La jeune femme retomba gauchement sur ses jambes, en position accroupie, avant de bondir aussitôt à la manière d’un fauve. Encore une fois, Narrac se contorsionna vers l’arrière, la lame ne lui tranchant qu’un revers de sa manche.
Ça aurait pu être un magnifique combat, songea-t-il. Mais malgré la haine et l’énergie qu’elle mettait dans ses mouvements, ses mouvements n’étaient pas aussi rapide qu’à son habitude. Narrac pouvait sentir, à chacun de ses geste, les blessures qui la faisait souffrir et l’alourdissait.
D’un geste sec, il tira un blaster portatif de sa manche. Trois rayons lasers frappèrent la jeune femme à la poitrine, au niveau du nombril et entre les seins. Elle resta un moment figé, les bras écartés, comme un pantin tenu par ses fils ; puis, elle bascula en arrière et tomba de la rampe. Narrac entendit son corps heurter le sol. Il s’avança jusqu’au bord : la jeune femme gisait dans une position bizarrement tordue, la poitrine soulevée de soubresauts.
Le jawa l’admira ainsi : frêle, chétive, faible. A sa merci. Un sourire de carnassier dévoila ses dents.
– Au moins, j’aurai le plaisir de te voir crever.
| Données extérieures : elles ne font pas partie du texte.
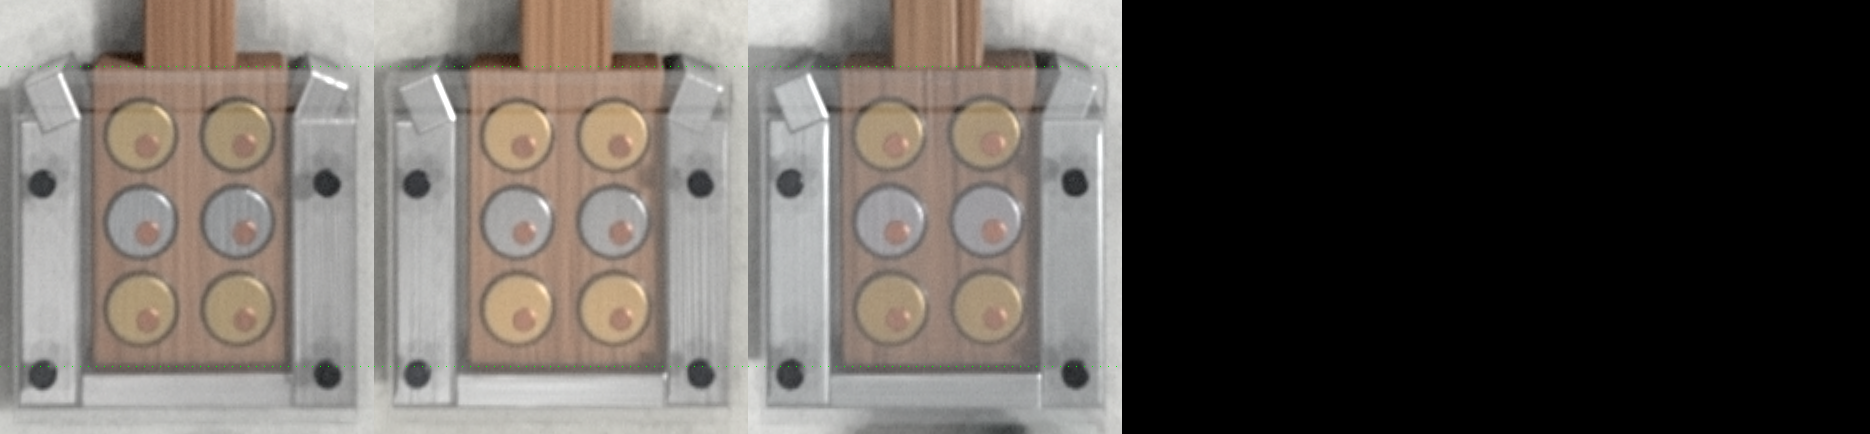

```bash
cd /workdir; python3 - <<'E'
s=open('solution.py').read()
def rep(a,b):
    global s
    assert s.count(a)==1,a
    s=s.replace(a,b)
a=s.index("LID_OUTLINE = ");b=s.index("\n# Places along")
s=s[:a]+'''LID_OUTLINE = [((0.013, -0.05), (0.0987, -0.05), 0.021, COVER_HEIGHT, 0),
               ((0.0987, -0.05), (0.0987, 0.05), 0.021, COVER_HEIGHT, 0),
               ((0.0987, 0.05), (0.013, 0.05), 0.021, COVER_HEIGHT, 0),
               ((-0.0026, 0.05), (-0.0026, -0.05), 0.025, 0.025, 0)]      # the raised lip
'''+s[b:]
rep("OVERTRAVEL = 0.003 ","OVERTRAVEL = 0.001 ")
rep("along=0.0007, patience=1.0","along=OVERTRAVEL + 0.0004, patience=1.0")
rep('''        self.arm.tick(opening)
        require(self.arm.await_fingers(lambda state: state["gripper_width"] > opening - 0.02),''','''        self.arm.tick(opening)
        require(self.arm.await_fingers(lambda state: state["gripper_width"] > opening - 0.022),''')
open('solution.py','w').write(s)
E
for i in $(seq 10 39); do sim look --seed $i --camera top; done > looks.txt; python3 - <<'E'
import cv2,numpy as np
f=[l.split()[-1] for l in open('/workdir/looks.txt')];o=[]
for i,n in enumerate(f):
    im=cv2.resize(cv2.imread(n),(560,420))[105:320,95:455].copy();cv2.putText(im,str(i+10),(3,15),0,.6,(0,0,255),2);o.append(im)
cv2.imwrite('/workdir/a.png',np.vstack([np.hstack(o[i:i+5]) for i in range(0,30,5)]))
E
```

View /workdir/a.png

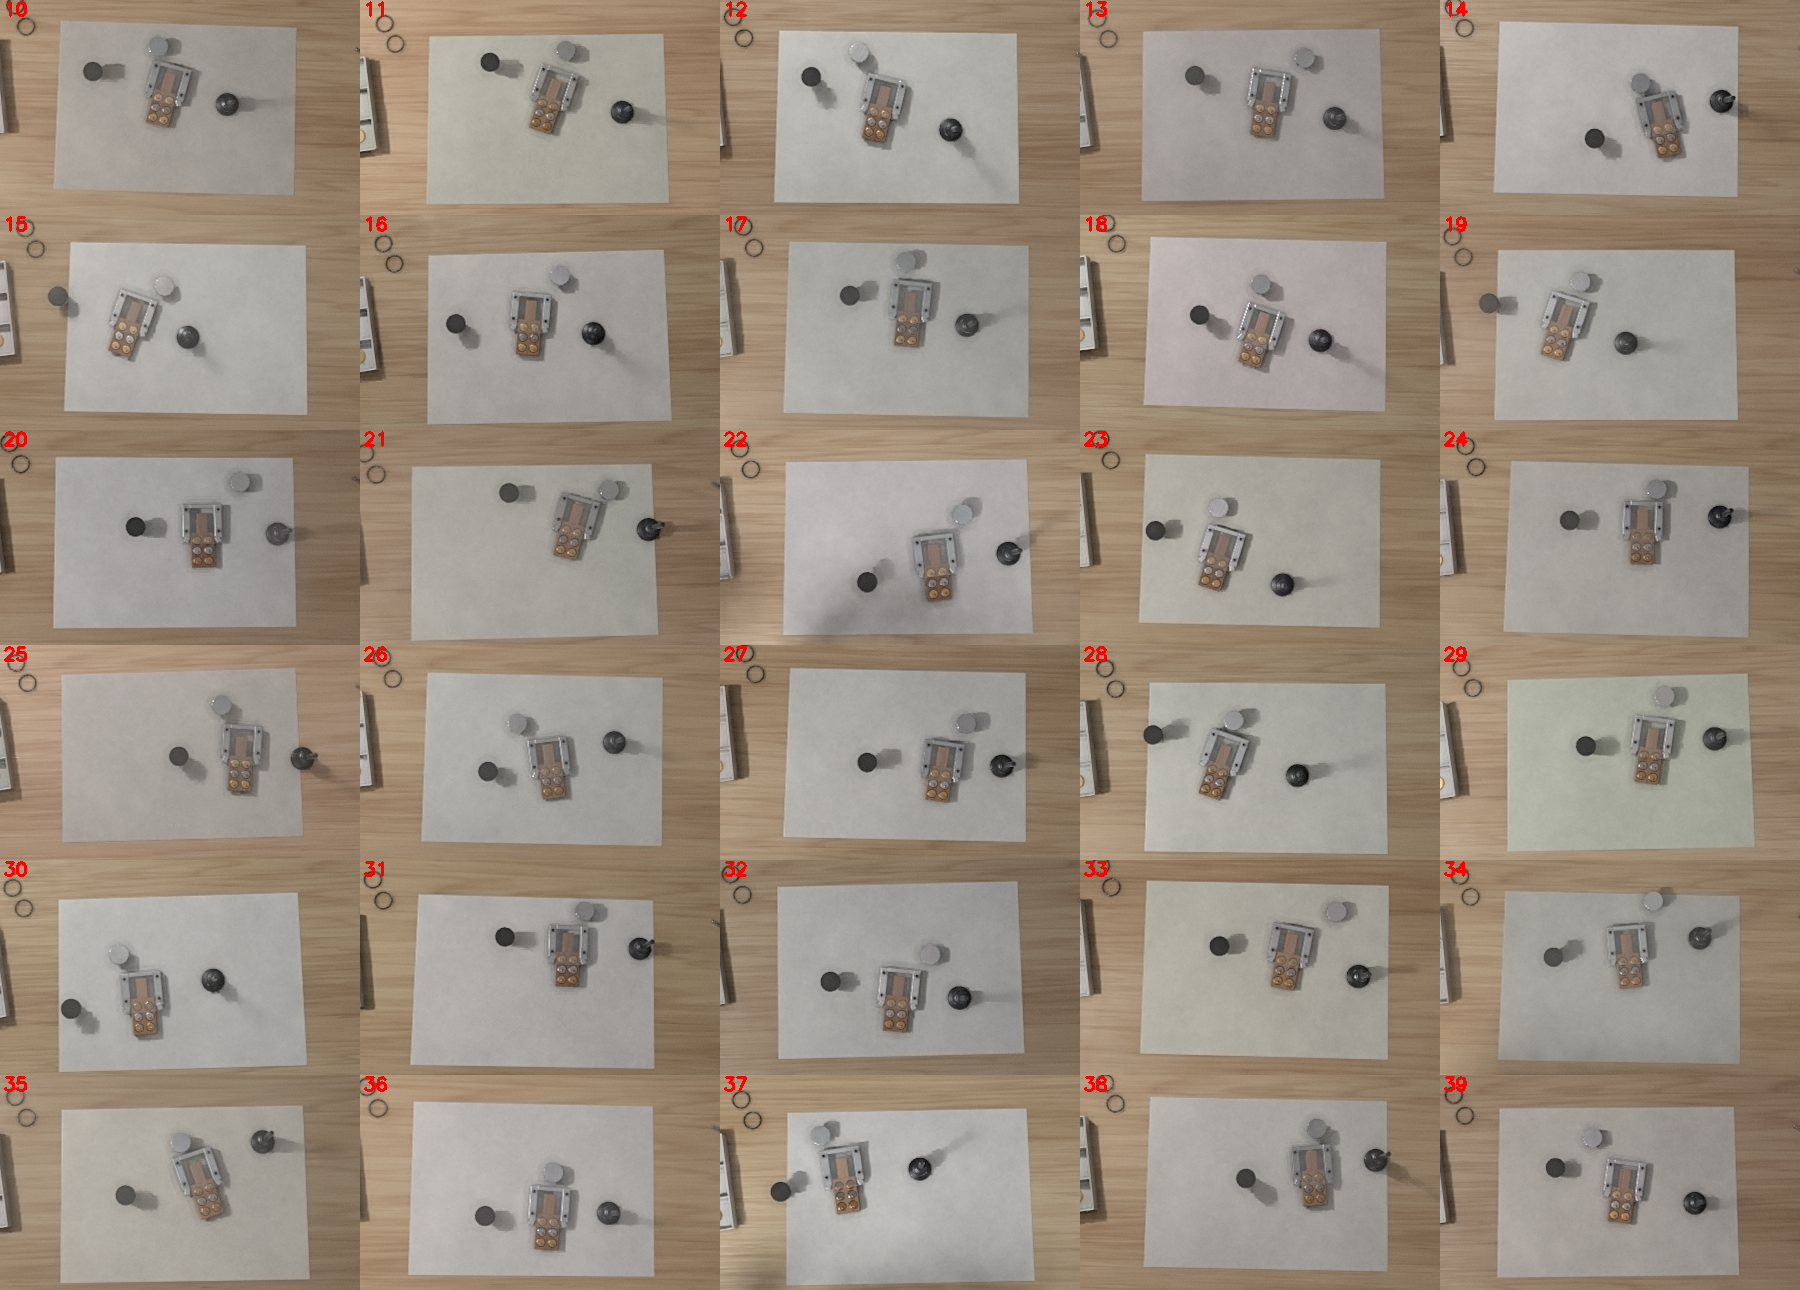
Un tir de blaster éclata dans la pièce. Il n’eut pas le temps de réagir qu’une douleur aveuglante lui déchirait le dos et lui traversait la poitrine. Le blaster chuta d’entre ses doigts, ses jambes cédèrent sous lui. Le plafond devint le sol et le sol le plafond. Un léger picotement derrière la tête lui fit comprendre qu’il s’était effondré. On lui avait tiré dessus ! Mais qui ? Qui ?
Il tenta en vain de se relever, mais ses membres lui semblèrent fait de pierre. Au-dessus de lui, le plafond en duracier pleurait du sable. Une légère fissure le traversait, semblable à un sourire, et pendant un instant, Narrac eut l’impression qu’il le lorgnait d’un air moqueur.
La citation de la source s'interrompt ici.